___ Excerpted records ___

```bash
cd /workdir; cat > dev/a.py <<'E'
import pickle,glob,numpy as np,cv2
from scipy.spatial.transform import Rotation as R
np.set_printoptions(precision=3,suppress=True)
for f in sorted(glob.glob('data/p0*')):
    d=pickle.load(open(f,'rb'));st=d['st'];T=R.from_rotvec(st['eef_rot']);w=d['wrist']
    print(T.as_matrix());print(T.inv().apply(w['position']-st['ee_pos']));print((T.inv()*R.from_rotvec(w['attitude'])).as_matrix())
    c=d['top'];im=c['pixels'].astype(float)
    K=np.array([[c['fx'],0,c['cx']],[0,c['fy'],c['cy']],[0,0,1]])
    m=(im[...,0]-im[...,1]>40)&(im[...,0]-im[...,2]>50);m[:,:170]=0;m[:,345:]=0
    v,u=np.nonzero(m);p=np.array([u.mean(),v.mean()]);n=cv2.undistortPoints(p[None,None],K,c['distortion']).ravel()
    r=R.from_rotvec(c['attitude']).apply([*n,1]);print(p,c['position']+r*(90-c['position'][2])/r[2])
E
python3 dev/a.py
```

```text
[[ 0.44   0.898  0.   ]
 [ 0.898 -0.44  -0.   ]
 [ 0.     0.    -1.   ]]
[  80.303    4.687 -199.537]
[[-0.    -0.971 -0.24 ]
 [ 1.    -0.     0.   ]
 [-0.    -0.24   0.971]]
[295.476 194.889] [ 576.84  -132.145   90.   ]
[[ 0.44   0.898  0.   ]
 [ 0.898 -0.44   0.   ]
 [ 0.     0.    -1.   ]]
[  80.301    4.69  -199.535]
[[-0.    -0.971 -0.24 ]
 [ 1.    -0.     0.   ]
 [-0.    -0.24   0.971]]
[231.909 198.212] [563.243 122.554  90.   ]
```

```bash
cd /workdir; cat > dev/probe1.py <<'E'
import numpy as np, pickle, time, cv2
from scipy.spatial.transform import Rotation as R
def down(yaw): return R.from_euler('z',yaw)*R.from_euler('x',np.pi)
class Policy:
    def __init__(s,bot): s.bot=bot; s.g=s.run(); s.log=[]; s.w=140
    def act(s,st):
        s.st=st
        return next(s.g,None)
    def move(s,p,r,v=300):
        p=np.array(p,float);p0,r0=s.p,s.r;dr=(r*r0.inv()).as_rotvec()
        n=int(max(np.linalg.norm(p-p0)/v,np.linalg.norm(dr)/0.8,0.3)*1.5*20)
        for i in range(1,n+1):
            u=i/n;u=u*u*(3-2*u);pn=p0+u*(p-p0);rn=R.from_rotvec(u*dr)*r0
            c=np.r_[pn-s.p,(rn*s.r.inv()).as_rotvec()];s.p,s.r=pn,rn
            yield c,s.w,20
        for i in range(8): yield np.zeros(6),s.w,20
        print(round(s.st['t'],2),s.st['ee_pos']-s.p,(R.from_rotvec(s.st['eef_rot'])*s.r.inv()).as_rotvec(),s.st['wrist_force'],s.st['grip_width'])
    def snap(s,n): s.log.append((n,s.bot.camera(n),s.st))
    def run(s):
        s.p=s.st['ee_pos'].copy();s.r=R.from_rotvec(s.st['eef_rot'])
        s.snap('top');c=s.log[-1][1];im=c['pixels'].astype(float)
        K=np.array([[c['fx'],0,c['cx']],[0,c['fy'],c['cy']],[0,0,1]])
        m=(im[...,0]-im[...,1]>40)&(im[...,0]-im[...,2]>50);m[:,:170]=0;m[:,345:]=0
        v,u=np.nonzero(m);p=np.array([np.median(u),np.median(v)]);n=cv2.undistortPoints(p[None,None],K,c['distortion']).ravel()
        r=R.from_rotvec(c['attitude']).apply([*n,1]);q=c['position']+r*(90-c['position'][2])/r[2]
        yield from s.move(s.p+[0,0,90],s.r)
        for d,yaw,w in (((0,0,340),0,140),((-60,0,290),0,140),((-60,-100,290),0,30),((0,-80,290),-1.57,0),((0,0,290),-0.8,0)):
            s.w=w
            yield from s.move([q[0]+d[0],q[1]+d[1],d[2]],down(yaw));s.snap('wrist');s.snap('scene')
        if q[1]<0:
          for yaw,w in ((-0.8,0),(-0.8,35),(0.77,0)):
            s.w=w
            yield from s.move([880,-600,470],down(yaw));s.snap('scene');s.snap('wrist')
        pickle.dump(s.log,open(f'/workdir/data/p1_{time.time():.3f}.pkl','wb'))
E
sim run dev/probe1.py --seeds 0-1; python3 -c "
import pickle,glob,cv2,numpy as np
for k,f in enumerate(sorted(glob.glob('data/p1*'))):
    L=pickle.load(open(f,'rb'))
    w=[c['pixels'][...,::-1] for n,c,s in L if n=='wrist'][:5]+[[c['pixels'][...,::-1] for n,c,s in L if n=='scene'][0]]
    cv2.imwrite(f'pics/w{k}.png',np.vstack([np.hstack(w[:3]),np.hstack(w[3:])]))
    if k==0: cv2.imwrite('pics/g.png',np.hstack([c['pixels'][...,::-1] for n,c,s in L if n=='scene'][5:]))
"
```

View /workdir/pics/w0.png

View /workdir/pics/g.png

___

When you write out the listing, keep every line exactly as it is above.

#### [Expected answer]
```bash
cd /workdir; cat > dev/a.py <<'E'
import pickle,glob,numpy as np,cv2
from scipy.spatial.transform import Rotation as R
np.set_printoptions(precision=3,suppress=True)
for f in sorted(glob.glob('data/p0*')):
    d=pickle.load(open(f,'rb'));st=d['st'];T=R.from_rotvec(st['eef_rot']);w=d['wrist']
    print(T.as_matrix());print(T.inv().apply(w['position']-st['ee_pos']));print((T.inv()*R.from_rotvec(w['attitude'])).as_matrix())
    c=d['top'];im=c['pixels'].astype(float)
    K=np.array([[c['fx'],0,c['cx']],[0,c['fy'],c['cy']],[0,0,1]])
    m=(im[...,0]-im[...,1]>40)&(im[...,0]-im[...,2]>50);m[:,:170]=0;m[:,345:]=0
    v,u=np.nonzero(m);p=np.array([u.mean(),v.mean()]);n=cv2.undistortPoints(p[None,None],K,c['distortion']).ravel()
    r=R.from_rotvec(c['attitude']).apply([*n,1]);print(p,c['position']+r*(90-c['position'][2])/r[2])
E
python3 dev/a.py
```

```text
[[ 0.44   0.898  0.   ]
 [ 0.898 -0.44  -0.   ]
 [ 0.     0.    -1.   ]]
[  80.303    4.687 -199.537]
[[-0.    -0.971 -0.24 ]
 [ 1.    -0.     0.   ]
 [-0.    -0.24   0.971]]
[295.476 194.889] [ 576.84  -132.145   90.   ]
[[ 0.44   0.898  0.   ]
 [ 0.898 -0.44   0.   ]
 [ 0.     0.    -1.   ]]
[  80.301    4.69  -199.535]
[[-0.    -0.971 -0.24 ]
 [ 1.    -0.     0.   ]
 [-0.    -0.24   0.971]]
[231.909 198.212] [563.243 122.554  90.   ]
```

```bash
cd /workdir; cat > dev/probe1.py <<'E'
import numpy as np, pickle, time, cv2
from scipy.spatial.transform import Rotation as R
def down(yaw): return R.from_euler('z',yaw)*R.from_euler('x',np.pi)
class Policy:
    def __init__(s,bot): s.bot=bot; s.g=s.run(); s.log=[]; s.w=140
    def act(s,st):
        s.st=st
        return next(s.g,None)
    def move(s,p,r,v=300):
        p=np.array(p,float);p0,r0=s.p,s.r;dr=(r*r0.inv()).as_rotvec()
        n=int(max(np.linalg.norm(p-p0)/v,np.linalg.norm(dr)/0.8,0.3)*1.5*20)
        for i in range(1,n+1):
            u=i/n;u=u*u*(3-2*u);pn=p0+u*(p-p0);rn=R.from_rotvec(u*dr)*r0
            c=np.r_[pn-s.p,(rn*s.r.inv()).as_rotvec()];s.p,s.r=pn,rn
            yield c,s.w,20
        for i in range(8): yield np.zeros(6),s.w,20
        print(round(s.st['t'],2),s.st['ee_pos']-s.p,(R.from_rotvec(s.st['eef_rot'])*s.r.inv()).as_rotvec(),s.st['wrist_force'],s.st['grip_width'])
    def snap(s,n): s.log.append((n,s.bot.camera(n),s.st))
    def run(s):
        s.p=s.st['ee_pos'].copy();s.r=R.from_rotvec(s.st['eef_rot'])
        s.snap('top');c=s.log[-1][1];im=c['pixels'].astype(float)
        K=np.array([[c['fx'],0,c['cx']],[0,c['fy'],c['cy']],[0,0,1]])
        m=(im[...,0]-im[...,1]>40)&(im[...,0]-im[...,2]>50);m[:,:170]=0;m[:,345:]=0
        v,u=np.nonzero(m);p=np.array([np.median(u),np.median(v)]);n=cv2.undistortPoints(p[None,None],K,c['distortion']).ravel()
        r=R.from_rotvec(c['attitude']).apply([*n,1]);q=c['position']+r*(90-c['position'][2])/r[2]
        yield from s.move(s.p+[0,0,90],s.r)
        for d,yaw,w in (((0,0,340),0,140),((-60,0,290),0,140),((-60,-100,290),0,30),((0,-80,290),-1.57,0),((0,0,290),-0.8,0)):
            s.w=w
            yield from s.move([q[0]+d[0],q[1]+d[1],d[2]],down(yaw));s.snap('wrist');s.snap('scene')
        if q[1]<0:
          for yaw,w in ((-0.8,0),(-0.8,35),(0.77,0)):
            s.w=w
            yield from s.move([880,-600,470],down(yaw));s.snap('scene');s.snap('wrist')
        pickle.dump(s.log,open(f'/workdir/data/p1_{time.time():.3f}.pkl','wb'))
E
sim run dev/probe1.py --seeds 0-1; python3 -c "
import pickle,glob,cv2,numpy as np
for k,f in enumerate(sorted(glob.glob('data/p1*'))):
    L=pickle.load(open(f,'rb'))
    w=[c['pixels'][...,::-1] for n,c,s in L if n=='wrist'][:5]+[[c['pixels'][...,::-1] for n,c,s in L if n=='scene'][0]]
    cv2.imwrite(f'pics/w{k}.png',np.vstack([np.hstack(w[:3]),np.hstack(w[3:])]))
    if k==0: cv2.imwrite('pics/g.png',np.hstack([c['pixels'][...,::-1] for n,c,s in L if n=='scene'][5:]))
"
```

View /workdir/pics/w0.png

View /workdir/pics/g.png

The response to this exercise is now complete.